Девица Скюдери (Гофман) - страница 30

Оставшись один, я не знал, верить ли тому, что слышал и видел? Мне казалось, что мне приснился ужасный сон, от которого я каждую минуту жаждал проснуться и убедиться, что все это один тяжелый обман. Кардильяк, отец моей Мадлон — гнусный убийца! Оглушенный, подавленный этой мыслью, почти без чувств, сел я на ступени одного дома. Утро между тем начало заниматься. Вглядываясь, заметил я, что на мостовой, как раз возле меня, лежала офицерская шляпа, богато украшенная перьями; несомненное доказательство преступления Кардильяка было, таким образом, перед моими глазами. В ужасе убежал я прочь от страшного места.

Придя домой, долго просидел я на своем чердаке, все еще не будучи в состоянии собраться с мыслями. Вдруг дверь комнаты отворилась — и на пороге явился сам Кардильяк! «Что вам от меня надо, во имя самого неба?» — громко крикнул я, когда его увидел. Но он, на обращая никакого внимания на мой вопрос, приблизился ко мне со своей обычной, неприятной улыбкой, еще более усиливавшей мое к нему отвращение и, придвинув старую, поломанную табуретку, сел напротив меня. Я чувствовал, что не имею сил подняться и остался лежать на своем соломенном тюфяке. «Ну что, Оливье! — начал так Кардильяк. — Как поживаешь, бедняга? Признаюсь, я немного сурово поступил с тобой, прогнав от себя прочь, и теперь чувствую, что мне недостает тебя на каждом шагу. У меня как раз есть работа, с которой без тебя я никак не могу сладить. Что если бы ты согласился вернуться ко мне опять? Ты молчишь? колеблешься? Впрочем, я знаю сам, что тебя обидел.
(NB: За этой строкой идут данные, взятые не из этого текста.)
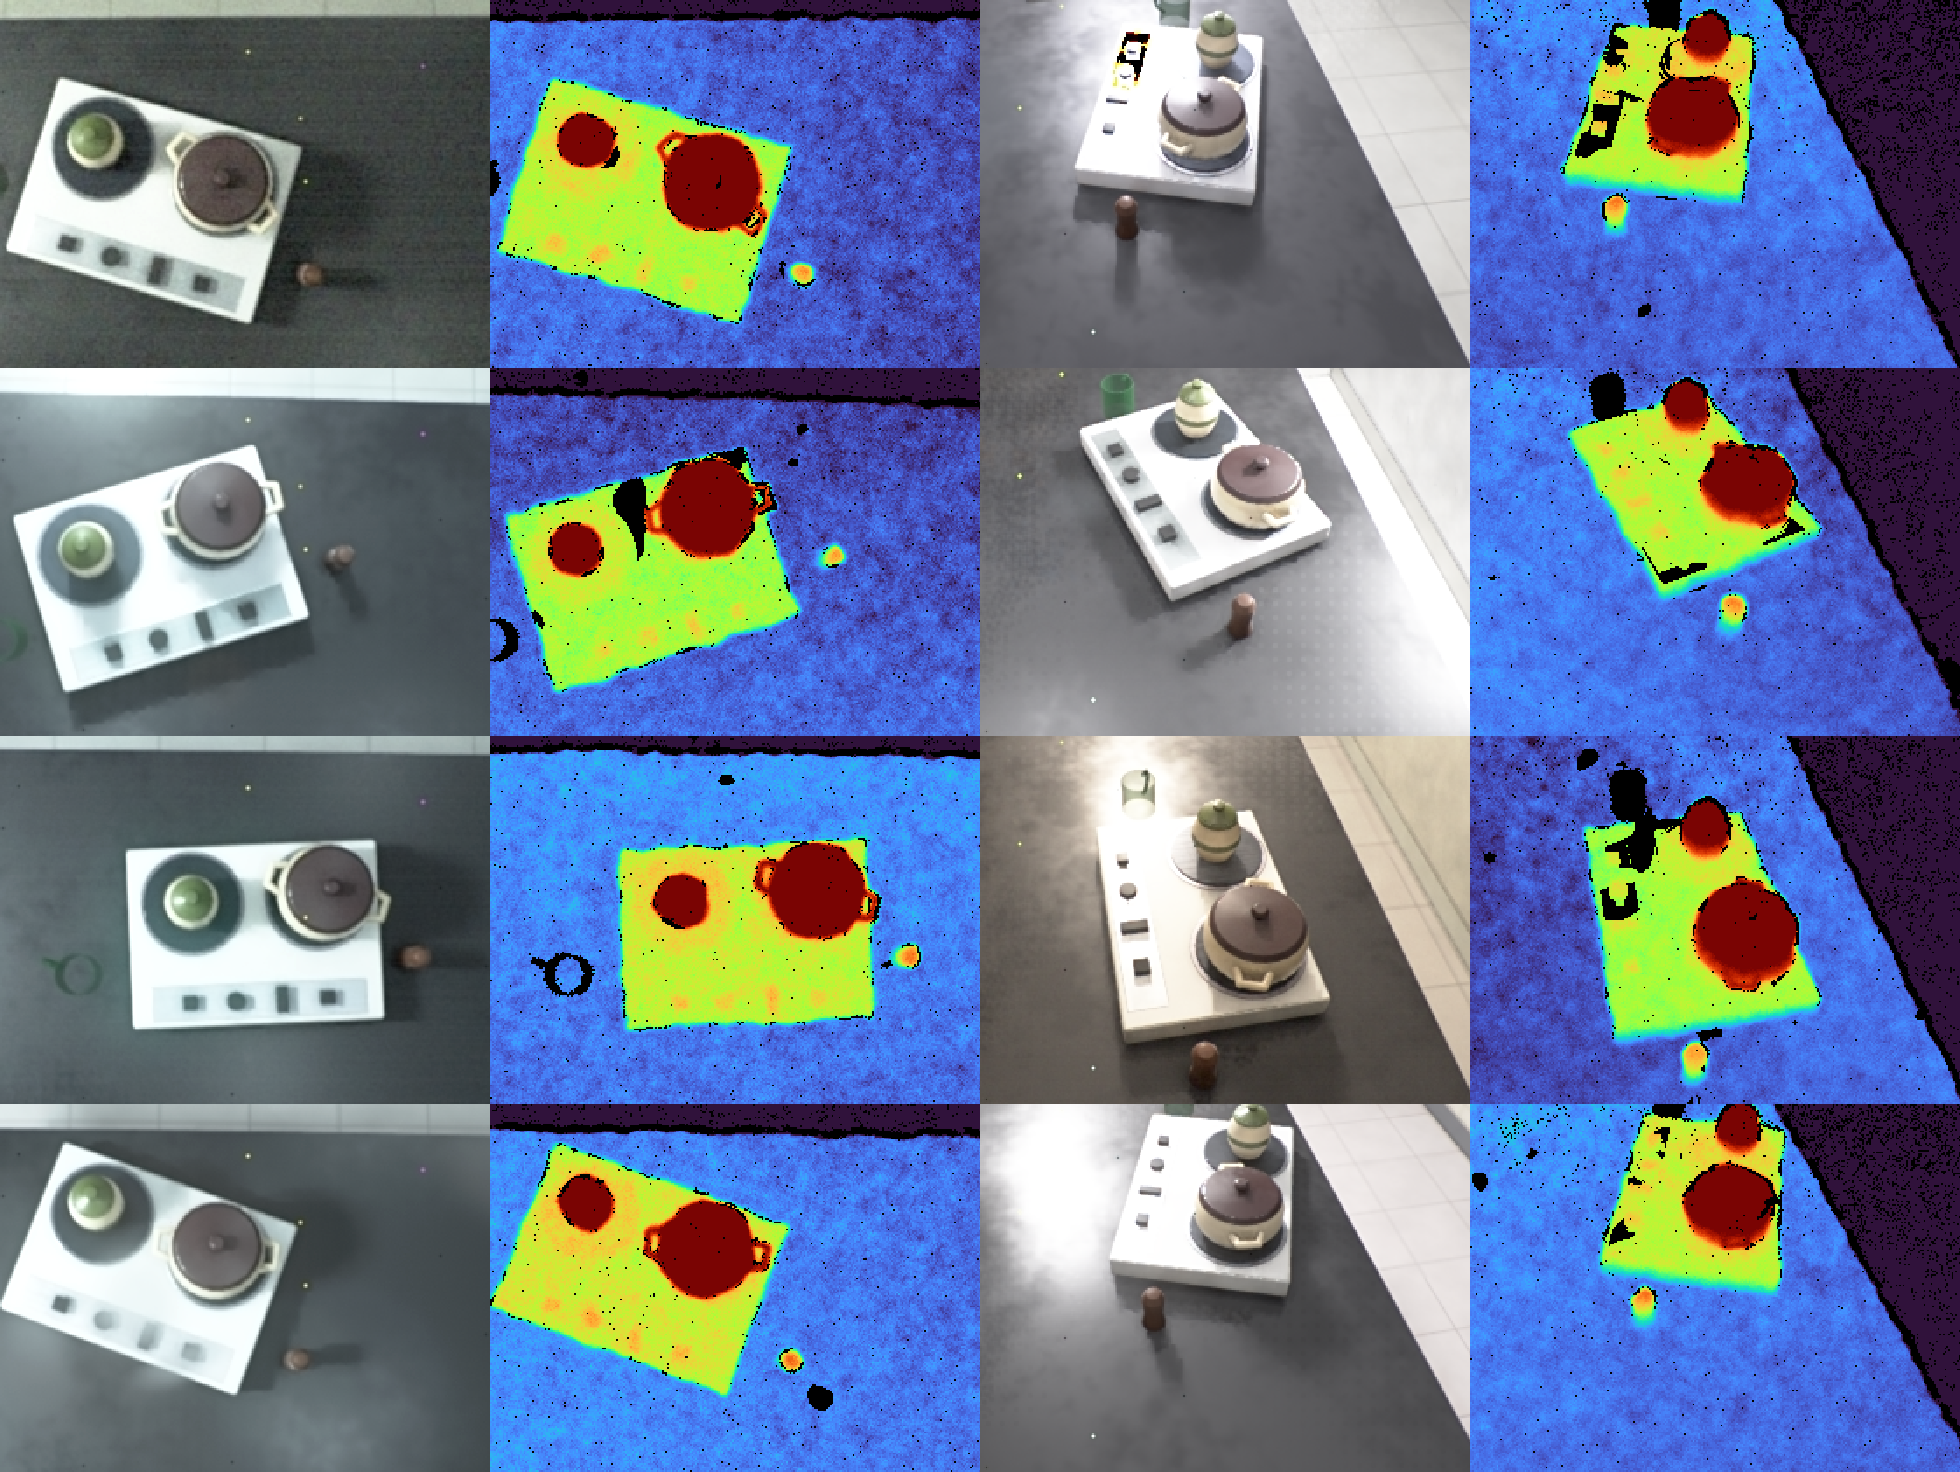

Но что делать! Меня сильно взбесили твои шашни с моей Мадлон. Теперь, однако, я зрело обдумал этот вопрос и решил, что при твоем искусстве и трудолюбии мне незачем и желать лучшего зятя. Воротись же ко мне, мой славный малый, и постарайся заслужить Мадлон».

Слова Кардильяка пронзили мне сердце; до того был я поражен его злодейством и лицемерным хладнокровием. «Ты все еще колеблешься! — продолжал Кардильяк, вперив в меня пронзительный взгляд своих сверкавших глаз. — Может быть, у тебя другое на уме? Не собираешься ли ты вместо того, чтобы пойти со мной, отправиться к Дегре, Аржансону или Ла-Рени? Берегись, юноша! Смотри, чтобы тебе самому не попасть в яму, которую ты роешь другим, и не переломать кости!» Тут я не выдержал и воскликнул: «Пусть эти имена будут страшны тому, кто чувствует на своей душе какое-нибудь злодейство, но мне до них дела нет!» — «Совершенно так, — сказал Кардильяк, — ты уже за большую честь должен считать, что будешь принят подмастерьем в мастерскую такого искусного и притом глубоко уважаемого за свою честность хозяина, а потому всякая на него клевета упадет на голову самого клеветника. Что до Мадлон, то ты должен знать, что теперешней моей благосклонностью обязан исключительно ей. Бедняжка любит тебя до безумия, и я ничего не мог с ней поделать. Едва ты ушел, она бросилась к моим ногам, обняла мои колени и, обливаясь слезами, объявила, что не может без тебя жить. Я сначала думал, что это просто блажь влюбленной девчонки, готовой, подобно им всем, хоть сейчас же на смерть при первой улыбке смазливого паренька. Но, однако, Мадлон не унималась, а, напротив, начала худеть и чахнуть с каждым днем и в припадках лихорадки то и дело повторяла твое имя. Что оставалось мне тут делать, если я не хотел ее гибели? Наконец, вчера вечером решился я сказать ей, что на все согласен и сегодня же приведу тебя обратно. Посмотрел бы ты, как она после этого расцвела и похорошела за одну ночь и с каким нетерпением желает тебя увидеть!» Не знаю, проститься ли мне когда-нибудь мой поступок, но дело кончилось тем, что я, забыв себя, тотчас же побежал в дом Кардильяка; там встретил мою Мадлон, в восторге повторявшую только: «Оливье! Оливье! Милый мои Оливье!». Обняв, прижал я ее к своей груди, целовал без счета и, наконец, дал клятву всем святым, что только существуют на свете, никогда с ней не расставаться.